Он внимательно наблюдал, как Джин выводит буквы на тыльной стороне его ладони, вырисовывая свое безмолвное послание в надежде, что Намджун каким-то образом сможет расшифровать резкие движения и неуклюжую координацию.
— Д...О…К… Нет? Хорошо, сделай еще раз. М? Д…О…М? — Он вздохнул, опустил подбородок на грудь, а свободной рукой потянулся, чтобы вытереть измученное лицо. — Ты пока не можешь идти домой, хен. Тебе нужно еще лечиться. Но один из нас всегда будет с тобой, я обещаю. Ты никогда не будешь в одиночестве.
Джин снова начал писать. Забинтованный, обожженный аккумуляторной кислотой палец неловко двигался по тыльной стороне руки Намджуна. Он сможет говорить через несколько дней, как только ему исправят трахею, но пока он был слепым и немым. Как будто мир и без этого не был достаточно жесток.
— Л... Ю … Я не понял, попробуй еще раз... Б? Понял. Л...Ю...Б...Л … Люблю? Кого ты любишь? Меня?
Джин ущипнул его за руку, недостаточно сильно, чтобы причинить боль, но Намджун все равно издал чрезмерно драматизированное шипение, смешавшееся с его веселым смешком.
— Ты говоришь, что любишь меня?
Кивок был настолько слабым, что это было почти физически больно наблюдать.

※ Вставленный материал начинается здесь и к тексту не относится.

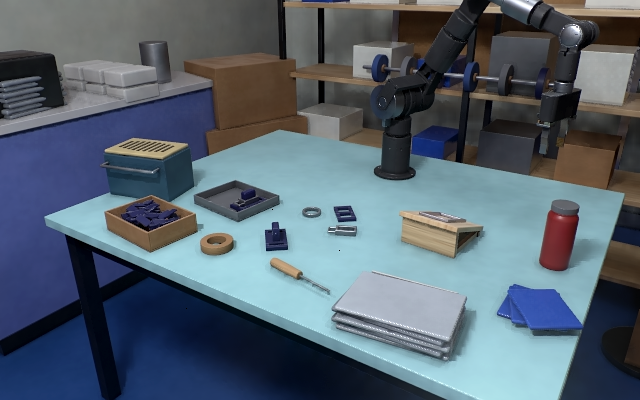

Глаза Джина закрылись, и его голова слегка наклонилась набок, поглощенная мягкостью подушки, поскольку морфий, который он принимал, погрузил его в мирное забытье.
— Я тоже люблю тебя, хен. Что бы ни случилось, что бы ни делала с нами общественность, или что бы ни говорила компания, что мы должны делать… Я люблю тебя.